Le premier pas vers le changement des habitudes qui entravent notre fonctionnement est celui d’en devenir conscient.
C’est au cours de ses expérimentations, que M. Alexander réalisa que, s’il parvenait à s’empêcher l’usage de son corps - que ses habitudes (aussi bien mentales que physiques) lui dictaient et qui lui avaient paru jusqu’alors à ce point si normales, qu’il ne les avait même jamais remarquées – et s’il pouvait laisser son corps suivre une organisation globale différente ; sa voix et sa santé s’en trouveraient notablement améliorées. Il remarqua aussi que la relation dynamique entre la tête, le cou et le dos joue un rôle primordial dans la coordination de l’ensemble du corps.

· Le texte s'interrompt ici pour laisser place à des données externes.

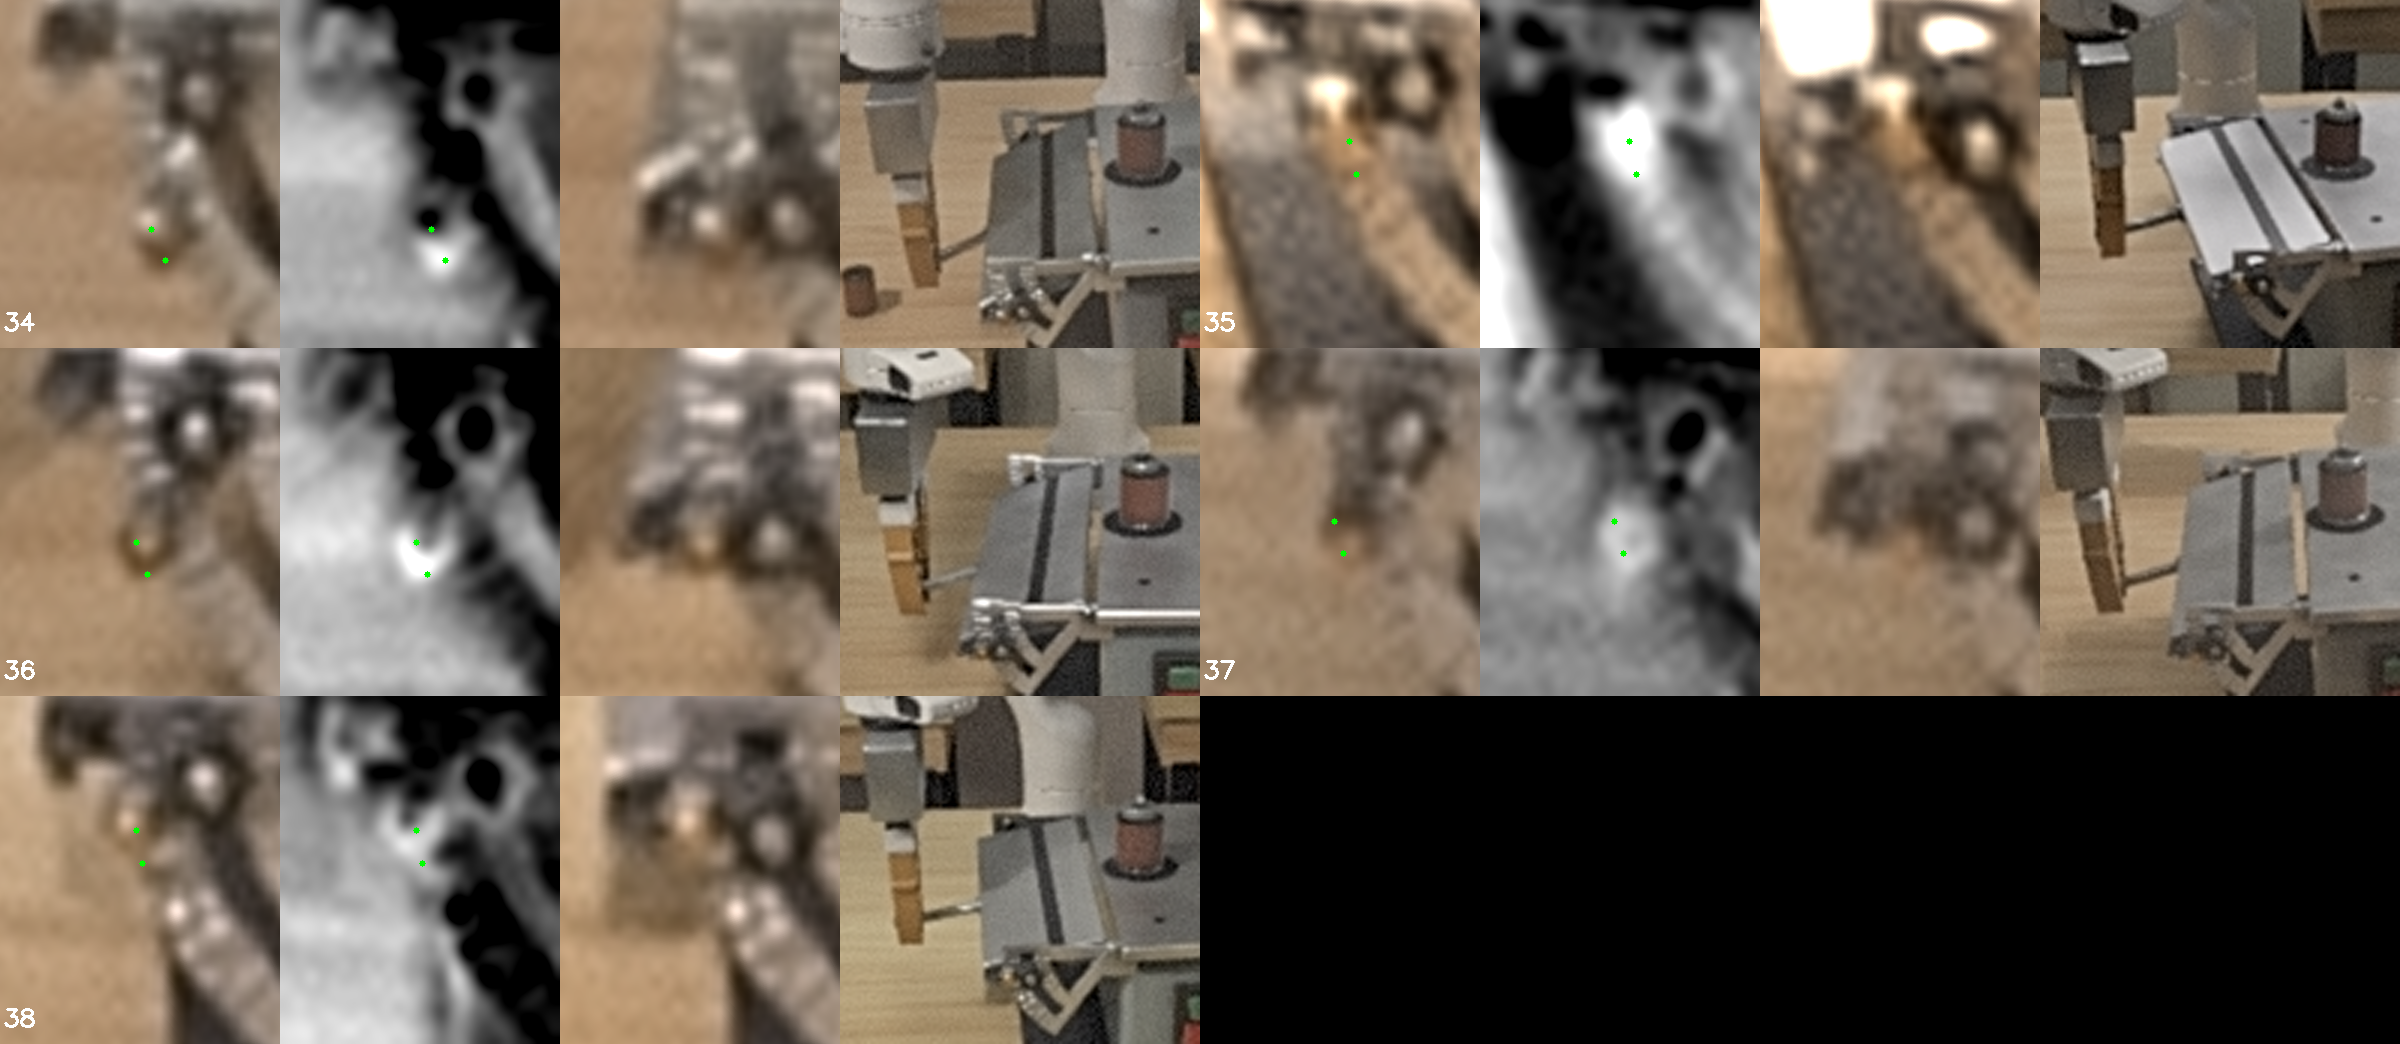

Il s’agit donc de ne pas réagir habituellement à un stimulus, mais plutôt de s’arrêter, de revenir à l’intérieur de soi dans un équilibre postural global, dans un état neutre de « non-faire ». Ce processus est appelé « l’inhibition » (qui n’est pas à prendre au sens psychologique). Dans cet espace, nous allons réfléchir à comment rediriger le mouvement d’une manière plus adaptée à la situation, tout en maintenant un équilibre naturel et fluide entre la tête, le cou et le dos.

Pratiquement, nous allons permettre à notre cou de rester libre afin de laisser notre tête se diriger vers le haut et l’avant, à notre dos de s’allonger et de s’élargir au rythme de la respiration, et nous allons prendre conscience de nos points d’appuis sur le sol ou la chaise, en laissant la gravité faire son travail, tout en restant centrés et détendus. Ensuite, nous allons maintenir ces nouvelles « directions », donc acquérir une meilleure coordination durant l’activité que nous sommes en train d’effectuer. Petit à petit, en devenant plus familier avec cette nouvelle coordination, nous pourrons l’appliquer dans n’importe quel domaine, et amener non seulement une conscience accrue, mais aussi une organisation posturale optimale dans les activités au quotidien.

Le petit mot de la fin

En ce qui me concerne, je trouve que le processus Alexander nous ramène à redevenir plus attentifs à ce qui ce passe dans le moment présent. Le fait d’avoir acquis une longue expérience dans différentes pratiques de méditation me permet de constater que la simple intention de ne pas réagir habituellement à une situation, de diriger une partie de son attention vers ce qui se passe dans notre corps - afin de devenir plus conscient de nos perceptions, de ce qui nous entoure, et de ce que nous faisons - nous amène tout naturellement dans un état relié à notre espace intérieur,… tout en demeurant actif dans le quotidien. Je pense que la pratique de la Technique Alexander est un peu comme un pont vers un état de présence consciente.